Sunday, November 20, 2011

A bit behind, and a celebration cake

A few days ago I organized my computer desktop and I found over 30 recipes that I'd made in the past year (or two) that just never made it into Foodology. Yes, over 30 recipes!!

And they didn't not make it in because they weren't good enough (triple negative for the win!). On the contrary, many of these recipes were freaking delicious. It's more likely that things got busy or I got lazy and I just never got around to posting them. Then, as days or weeks go by, I have less and less motivation to work up an "old" recipe, and so to de-clutter my desktop, I throw it into a folder called "Recipes to type up for BLOG!" 

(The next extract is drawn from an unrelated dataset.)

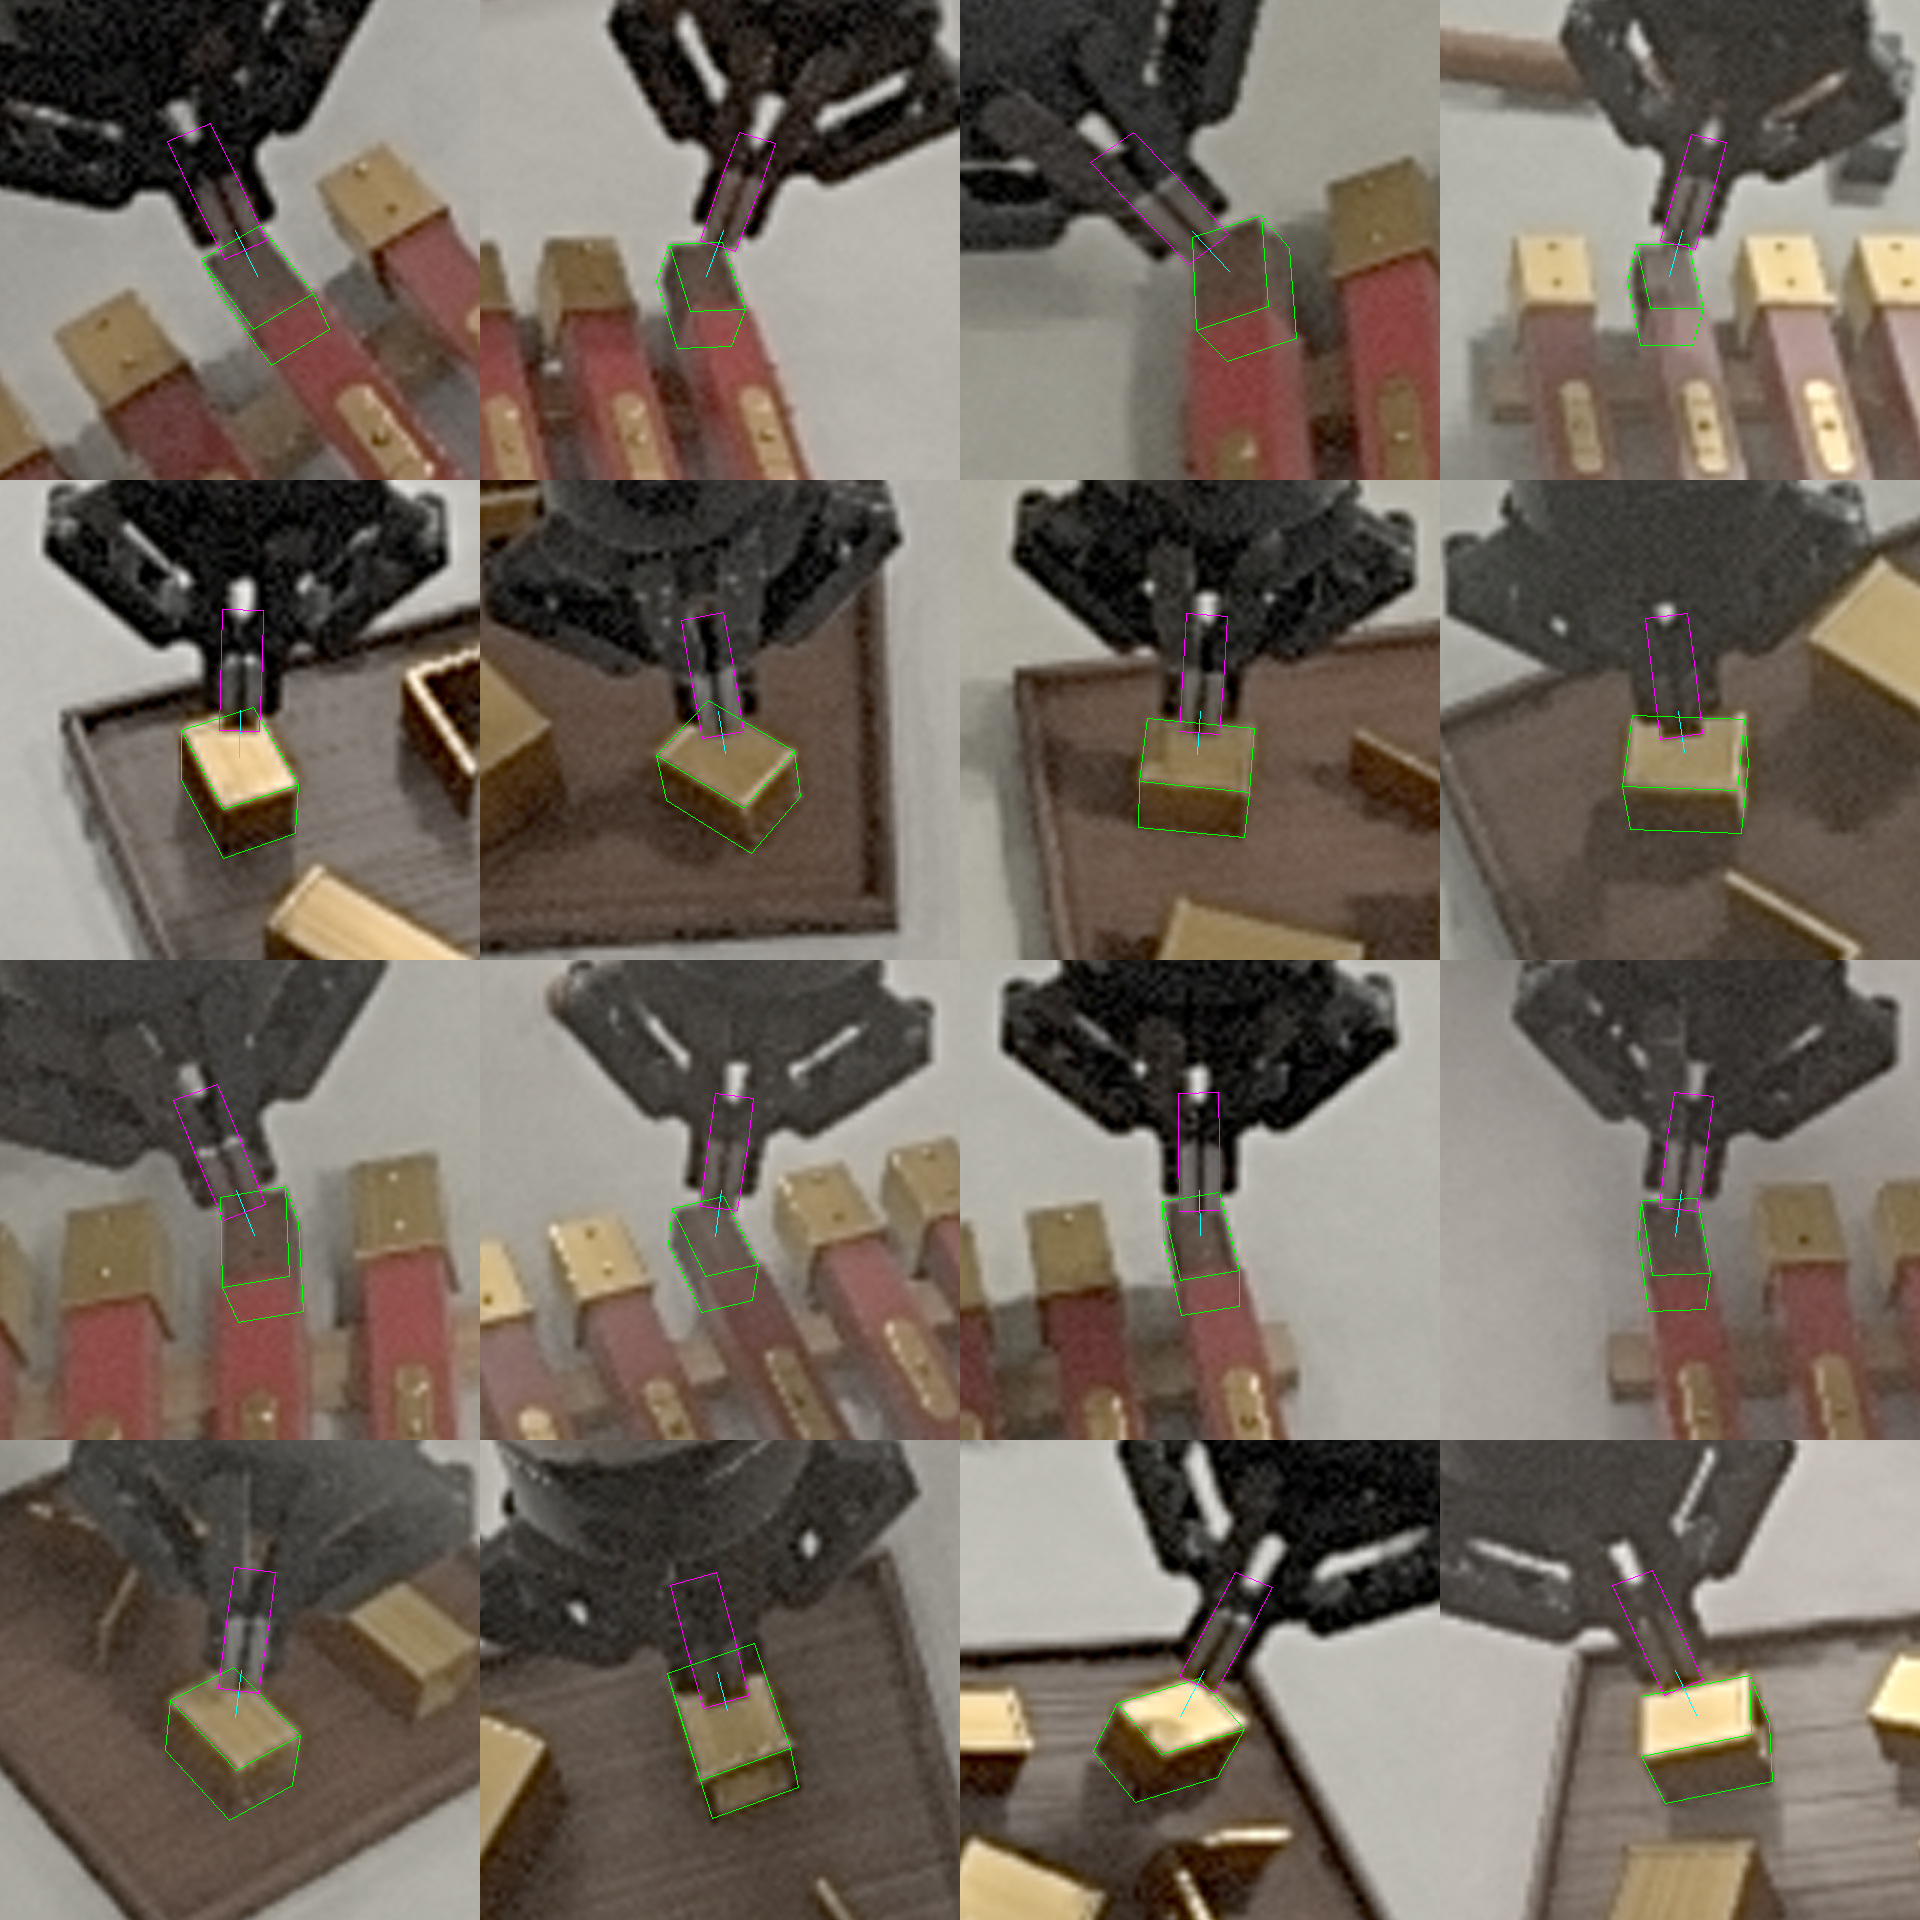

I may as well call that folder "The Death of Blog Posts" because once they go in it's rare that they make it out to see the light of day...

My poor, sad, neglected recipes.

So I'm hoping in the next month or so that I can revive some of these old recipes. Some I don't have pictures for (or the ones I have are simply unappetizing), so don't be surprised if posts show up with photos completely unrelated to the final dish. I got a new camera lens, a book on food photography, and an iPhone with fun photography apps, so I may be throwing in some "practice shots" for fun.

My new toy, taken with my new toy!

But this post isn't just about my procrastination and excessive spending habits- it's about cake!!

My company's 10th anniversary was this past week, and I was asked to make the cake for our 50 employees. Luckily we have in-house designers and one of them gave me a life-sized printout of our anniversary logo.

So with some help from a coworker and a few hours with an exacto knife, I was able to whip up this bad boy.

Seeing that I started my job a whopping 3.5 months ago, 
all I can take credit for is the fondant work

Not too shabby when you compare my cake to the original logo
Twinsies!

And don't let my little pictures fool you. This guy was a behemoth! Just the company logo in the "0" was as big as my hand.

This cake weighed at least 10 pounds

And if you're interested in what the cake flavors were, I managed to turn 2, two-layered (9" x 13") cakes into 4 different combinations: Guinness Chocolate Cake with regular or coffee buttercream and Yellow cake with buttercream or raspberry filling (also referred to as "that delicious berry goo" by a coworker)

The makings of a giant cake

And because I had too much fun with my new iPhone photo apps, here's an artsy pic of the cake


Yours in celebrating your employer's milestones,
Jacqueline

Recipes, for your eating pleasure

The super dense, beer-y, chocolate cake can be found from an old post of mine
Note: The recipe, as written, makes just a leetle bit too much batter for a 9 x 13" pan. So make a few extra cupcakes or an extra 6" cake with the leftover batter.

The yellow cake I made was Smitten Kitchen's best birthday cake. My favorite yellow cake recipe though is from Cooks Illustrated. It cooks up a bit flatter though, which is why I didn't make it this time. But both recipes can be found in another old post of mine.

The swiss meringue buttercream recipe I use is from Sweetapolita. I have a normal sized KitchenAid mixer, so I cut the recipe down by 1/4 (use 12 egg whites instead of 16, and adjust other ingredients accordingly). Now I just have to figure out what to do with 12 frozen egg yolks...

And finally, the raspberry filling is the easiest and most delicious recipe out there and uses almost nothing else except frozen raspberries. You can find it from an old post of mine where I made a giant wedding cake.